Lending to businesses
Year-on-year growth in corporate loans continued to lose pace in Q1, standing at 2 percent in March (down from 7.1 percent in December 2022) and reflecting the high 2022 base, maturing guarantee scheme loans, and monetary policy tightening by the NBS and ECB. The nominal stock of corporate loans stood at RSD 1,586.5 bn in March, amounting to 21.7 percent of GDP, down 0.9 pp compared to end-2022.
In Q1, corporate loans decreased by RSD 12.5 bn or 0.8 percent, excluding the exchange rate effect. Due to the maturing of guarantee scheme loans, most of which (over 60 percent) are denominated in dinars, dinar loans recorded a decrease. Loan receivables from corporates went down, whilst loans to public enterprises increased.
In terms of purpose, investment loans shrank the most (by RSD 6.5 bn) in Q1, followed by liquidity and working capital loans, as well as non-categorised loans, which decreased by RSD 3.6 bn each. At the same time, current account overdrafts fell by RSD 1.5 bn, whilst only import loans went up, by RSD 2.6 bn. The structure of corporate loans in March changed only slightly relative to end-2022 and remained dominated by liquidity and working capital loans, as well as investment lending, which accounted for 47.4 and 40.4 percent of the total, respectively. Other non-categorised and import loans made up 7.5 and 3.8 percent of corporate lending, respectively.
Borrowing decreased in most sectors in Q1, with companies in manufacturing, agriculture, and transport taking on less debt in particular. On the other hand, only energy companies increased their borrowing.
The volume of new corporate loans in Q1 equalled RSD 238.8 bn, down by 7.7 percent y-o-y, reflecting the tightening in financial conditions, a measure necessary to curb inflationary pressures. Over one-half of all liquidity and working capital loans were channelled to micro, small, and medium-sized enterprises.

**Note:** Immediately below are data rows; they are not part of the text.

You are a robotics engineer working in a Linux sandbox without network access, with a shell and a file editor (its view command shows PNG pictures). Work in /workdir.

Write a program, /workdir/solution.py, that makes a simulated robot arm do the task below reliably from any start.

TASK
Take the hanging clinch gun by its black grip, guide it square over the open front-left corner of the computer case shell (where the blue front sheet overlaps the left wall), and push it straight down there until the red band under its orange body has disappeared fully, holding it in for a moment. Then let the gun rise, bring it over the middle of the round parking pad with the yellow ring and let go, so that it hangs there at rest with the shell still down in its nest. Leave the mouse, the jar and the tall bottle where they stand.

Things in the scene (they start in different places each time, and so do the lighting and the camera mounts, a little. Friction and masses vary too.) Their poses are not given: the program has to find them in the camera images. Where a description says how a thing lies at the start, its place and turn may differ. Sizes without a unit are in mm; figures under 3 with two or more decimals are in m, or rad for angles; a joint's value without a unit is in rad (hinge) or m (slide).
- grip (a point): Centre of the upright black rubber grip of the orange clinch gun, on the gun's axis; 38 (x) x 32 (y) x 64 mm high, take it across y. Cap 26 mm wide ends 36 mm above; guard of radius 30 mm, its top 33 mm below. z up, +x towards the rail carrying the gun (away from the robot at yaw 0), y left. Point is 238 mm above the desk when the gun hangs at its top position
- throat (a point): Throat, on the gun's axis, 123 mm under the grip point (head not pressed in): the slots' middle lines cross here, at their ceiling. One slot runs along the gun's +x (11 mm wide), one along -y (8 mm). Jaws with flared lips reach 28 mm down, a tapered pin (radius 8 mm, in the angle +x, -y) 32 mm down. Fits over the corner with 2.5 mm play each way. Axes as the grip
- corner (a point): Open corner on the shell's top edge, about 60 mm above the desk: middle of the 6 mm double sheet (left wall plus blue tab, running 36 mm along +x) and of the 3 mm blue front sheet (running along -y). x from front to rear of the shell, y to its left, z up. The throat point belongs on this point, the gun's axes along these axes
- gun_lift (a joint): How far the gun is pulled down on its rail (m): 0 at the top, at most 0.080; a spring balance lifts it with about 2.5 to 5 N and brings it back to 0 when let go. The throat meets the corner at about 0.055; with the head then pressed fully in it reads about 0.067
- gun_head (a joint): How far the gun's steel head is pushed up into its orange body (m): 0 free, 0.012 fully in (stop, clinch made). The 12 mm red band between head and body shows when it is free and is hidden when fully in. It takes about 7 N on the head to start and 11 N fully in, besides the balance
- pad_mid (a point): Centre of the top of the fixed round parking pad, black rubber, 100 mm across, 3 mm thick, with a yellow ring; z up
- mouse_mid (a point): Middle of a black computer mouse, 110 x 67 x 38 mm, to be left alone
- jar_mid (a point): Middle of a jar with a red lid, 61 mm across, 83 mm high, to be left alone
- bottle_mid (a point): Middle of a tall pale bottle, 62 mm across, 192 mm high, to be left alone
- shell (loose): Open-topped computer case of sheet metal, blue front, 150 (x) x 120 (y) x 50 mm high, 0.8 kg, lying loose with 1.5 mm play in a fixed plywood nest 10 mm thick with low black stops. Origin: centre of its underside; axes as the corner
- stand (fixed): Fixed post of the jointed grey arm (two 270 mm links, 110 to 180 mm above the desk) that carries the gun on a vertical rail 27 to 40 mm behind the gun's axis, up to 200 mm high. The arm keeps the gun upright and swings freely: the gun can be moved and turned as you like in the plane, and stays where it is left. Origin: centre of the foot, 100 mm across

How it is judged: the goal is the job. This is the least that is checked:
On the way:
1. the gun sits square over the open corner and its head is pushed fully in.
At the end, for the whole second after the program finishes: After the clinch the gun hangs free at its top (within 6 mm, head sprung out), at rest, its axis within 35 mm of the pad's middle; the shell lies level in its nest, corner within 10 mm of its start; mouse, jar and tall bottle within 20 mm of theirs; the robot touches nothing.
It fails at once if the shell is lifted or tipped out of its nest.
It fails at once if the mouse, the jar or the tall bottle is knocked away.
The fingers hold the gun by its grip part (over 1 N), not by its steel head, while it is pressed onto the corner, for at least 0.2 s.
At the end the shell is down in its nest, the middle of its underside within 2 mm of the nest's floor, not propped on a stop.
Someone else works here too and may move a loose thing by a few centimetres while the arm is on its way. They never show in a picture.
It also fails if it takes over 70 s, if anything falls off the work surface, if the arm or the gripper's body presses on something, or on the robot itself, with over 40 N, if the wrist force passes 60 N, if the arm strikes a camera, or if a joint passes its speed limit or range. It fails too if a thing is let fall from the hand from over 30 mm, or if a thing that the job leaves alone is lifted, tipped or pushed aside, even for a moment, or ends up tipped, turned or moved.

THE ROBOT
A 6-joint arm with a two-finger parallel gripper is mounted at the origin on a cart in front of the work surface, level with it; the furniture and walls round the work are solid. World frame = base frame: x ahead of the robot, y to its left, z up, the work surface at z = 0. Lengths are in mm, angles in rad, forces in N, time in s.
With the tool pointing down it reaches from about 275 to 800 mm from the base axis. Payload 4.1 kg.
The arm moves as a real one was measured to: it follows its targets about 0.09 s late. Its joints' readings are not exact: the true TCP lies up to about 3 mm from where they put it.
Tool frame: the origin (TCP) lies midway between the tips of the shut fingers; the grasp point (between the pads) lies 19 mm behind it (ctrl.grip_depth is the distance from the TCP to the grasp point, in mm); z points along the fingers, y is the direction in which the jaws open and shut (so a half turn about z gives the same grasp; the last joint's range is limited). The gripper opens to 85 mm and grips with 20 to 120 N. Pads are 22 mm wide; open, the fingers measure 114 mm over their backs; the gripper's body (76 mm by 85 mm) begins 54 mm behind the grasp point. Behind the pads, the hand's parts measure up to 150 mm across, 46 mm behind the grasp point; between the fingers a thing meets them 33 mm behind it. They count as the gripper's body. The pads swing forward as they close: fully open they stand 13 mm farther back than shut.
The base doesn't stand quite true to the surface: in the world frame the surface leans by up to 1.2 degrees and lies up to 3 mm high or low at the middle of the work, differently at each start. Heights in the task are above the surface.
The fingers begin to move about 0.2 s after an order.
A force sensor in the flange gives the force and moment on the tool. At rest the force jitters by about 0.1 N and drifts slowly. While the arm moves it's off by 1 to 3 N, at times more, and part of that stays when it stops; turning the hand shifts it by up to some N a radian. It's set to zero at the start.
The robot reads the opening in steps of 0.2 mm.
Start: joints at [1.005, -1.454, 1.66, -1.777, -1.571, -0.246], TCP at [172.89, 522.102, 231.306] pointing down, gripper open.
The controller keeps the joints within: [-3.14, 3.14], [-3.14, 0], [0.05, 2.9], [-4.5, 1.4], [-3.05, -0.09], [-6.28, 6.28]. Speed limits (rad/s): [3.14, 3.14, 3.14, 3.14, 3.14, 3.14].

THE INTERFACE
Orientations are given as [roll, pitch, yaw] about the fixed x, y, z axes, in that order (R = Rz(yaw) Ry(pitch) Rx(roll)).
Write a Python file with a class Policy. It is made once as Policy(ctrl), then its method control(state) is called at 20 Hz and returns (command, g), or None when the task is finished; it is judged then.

Investment loans accounted for 23.3 percent of new corporate borrowing, with over 80 percent of these funds absorbed by micro, small, and medium-sized firms.
The degree of dinarisation of corporate receivables decreased in Q1 by 1.3 pp to 18.1 percent in March, as dinar receivables partly contracted due to the maturing of guarantee scheme loans, predominantly denominated in dinars, whilst FX-indexed receivables went up. At the same time, the share of euro-indexed and euro-denominated receivables edged up by 1.3 pp to 81.7 percent in March, whilst the share of dollar receivables (0.2 percent) remained unchanged compared to end-2022.
The share of NPLs in total corporate loans in March dropped to a historic minimum of 2.0 percent, down by 0.1 pp compared to end-2022. This share recorded a new low in the real estate sector, remained unchanged in manufacturing, trade, and construction, and increased mildly in transport and agriculture.
Continued monetary policy tightening by the NBS and ECB in Q1 led to further growth of interest rates on dinar and euro-indexed corporate loans. Interest rates on all loan categories went up, regardless of the company size. Interest rates on working capital and investment loans increased (by 1.0 pp to 8.3 percent and by 0.9 pp to 8.4 percent, respectively), whilst the cost of other non-categorised loans (3.25 percent) was somewhat lower than in Q4 2022. Average interest rates in Q1 ranged between 4.7 percent for large corporates and 9.6 percent for micro-enterprises. Relative to September 2021, when the NBS began making its monetary policy more restrictive NBS, the rate on new dinar corporate loans rose by 3.2 pp to March 2023.
Lending to households
The y-o-y rise in household loans decelerated further in Q1 to 4.4 percent in March, down from 6.3 percent at end-2022. This was partly the result of dampened loan demand amid rising interest rates and the effects of last year’s high base. In nominal terms, the stock of household loans stood at RSD 1,448.3 bn in March, accounting for 46.8 percent of banks’ loan receivables from the non-monetary sector and 19.8 percent of GDP.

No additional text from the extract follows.